I tried writing a script in python (python3, but works in 2 as well) that you can use for that. I've tried it until the connecting and disconnecting part, so that you can use the method that you prefer:
with open("/proc/net/wireless", "r") as f:
data = f.read()
link = int(data[177:179])
level = int(data[182:185])
noise = int(data[187:192])
# print("{}{}{}".format(link, level, noise))
lmtqlty = -80
if(link < lmtqlty):
os.system(nmcli c down id NAME`) # Will disconnect the network NAME
else:
os.system(nmcli c down id NAME`) # Will connect the network NAME
You have to run it as sudo, but it's no problem since you will now put it into a cron service.
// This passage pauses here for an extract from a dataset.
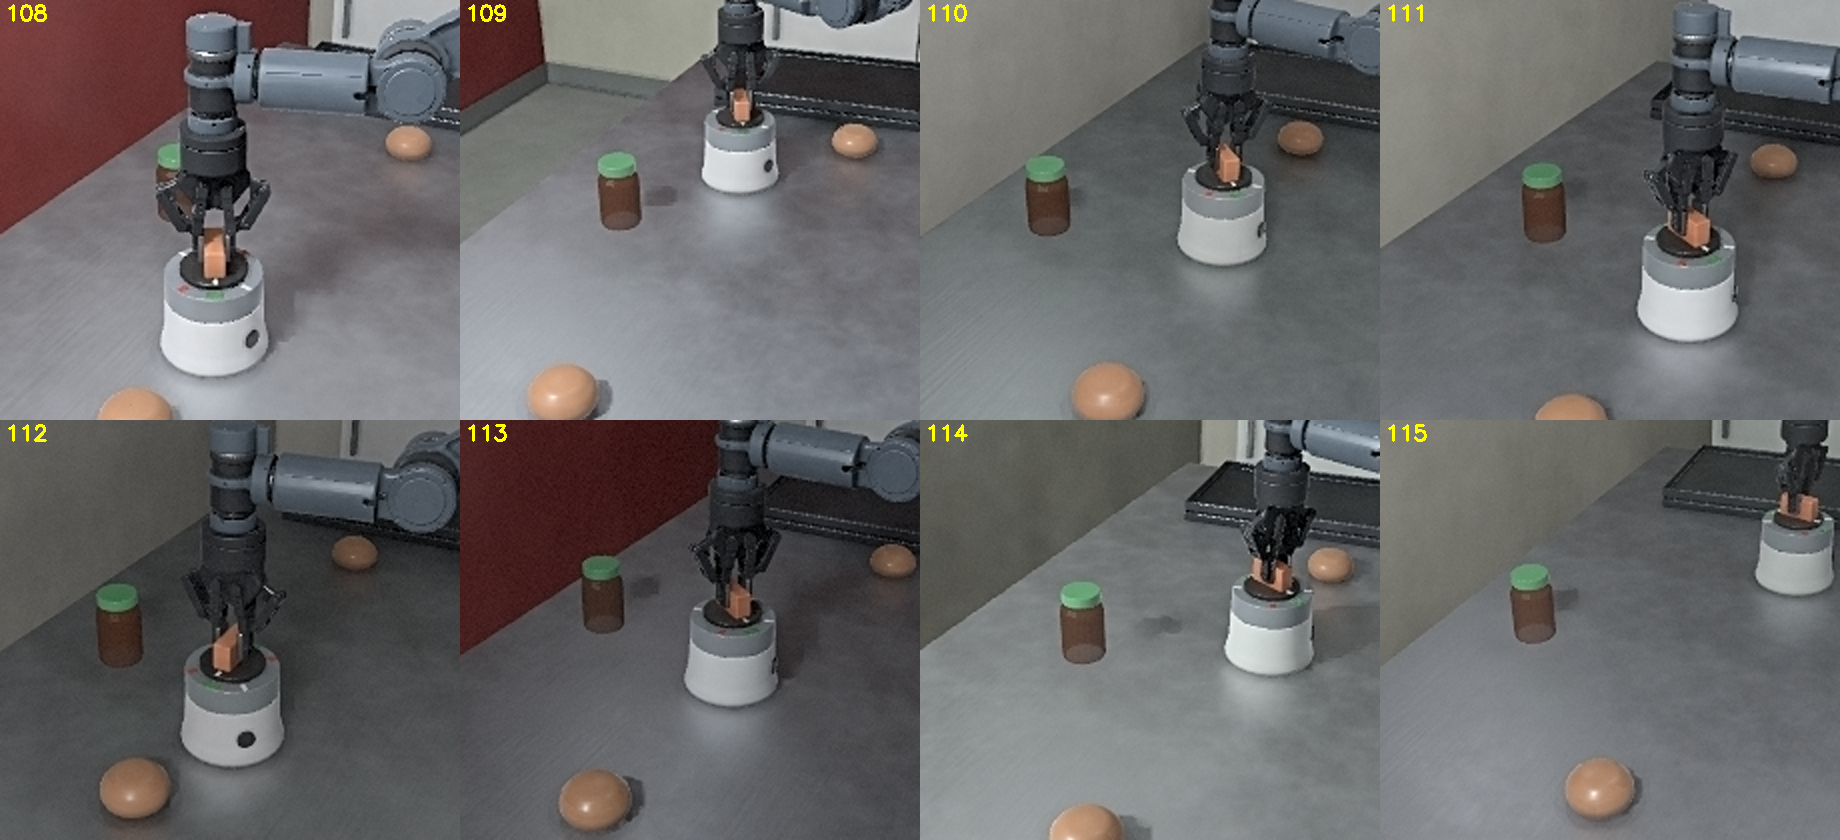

I have not used cron services yet, but if you can't manage yourself I will give it a try.
EDIT explanation: When you read the contents of "/proc/net/wireless", you get the following long string:
Inter-| sta-| Quality | Discarded packets | Missed | WE
face | tus | link level noise | nwid crypt frag retry misc | beacon | 22
wlan0: 0000 31. -79. -256 0 0 0 7 0 0
So you want to extract the correct values from the Quality column. This file gives you information about the connection between this system and the network. Here you have more information about it, and to explain what each Quality subcolumn means let me quote this other post:
Decibel is a logarithmic unit (1 dB = 1/10 Bel, 1 Bel = power ratio 1.259 = amplitude ratio 1.122) that describes a relative relationship between signals. See wikipedia for details and a table. Negative decibels mean the received signal is weaker then the sent signals (which of course happens naturally).
Level means how strong the signal is when received compared to how strong it was / it was assumed to be when sent. This is a physical measurement, and in principle the same for every Wifi hardware. However, often it's not properly calibrated etc.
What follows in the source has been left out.